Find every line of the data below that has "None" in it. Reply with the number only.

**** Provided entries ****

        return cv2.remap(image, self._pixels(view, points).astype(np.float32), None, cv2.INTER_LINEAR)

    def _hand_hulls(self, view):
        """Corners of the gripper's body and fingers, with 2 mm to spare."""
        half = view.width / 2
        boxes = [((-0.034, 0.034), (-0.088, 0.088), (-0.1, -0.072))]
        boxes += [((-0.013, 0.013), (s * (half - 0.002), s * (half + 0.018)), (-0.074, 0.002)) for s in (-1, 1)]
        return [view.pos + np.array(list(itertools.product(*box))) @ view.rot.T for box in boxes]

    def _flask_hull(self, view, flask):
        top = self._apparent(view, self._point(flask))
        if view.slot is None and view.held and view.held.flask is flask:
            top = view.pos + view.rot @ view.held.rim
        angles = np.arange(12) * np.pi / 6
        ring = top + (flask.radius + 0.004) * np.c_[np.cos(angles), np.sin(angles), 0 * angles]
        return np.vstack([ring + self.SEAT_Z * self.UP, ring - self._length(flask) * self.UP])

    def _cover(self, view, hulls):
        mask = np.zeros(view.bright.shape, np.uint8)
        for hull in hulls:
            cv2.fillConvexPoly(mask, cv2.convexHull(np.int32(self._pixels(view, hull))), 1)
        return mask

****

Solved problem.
2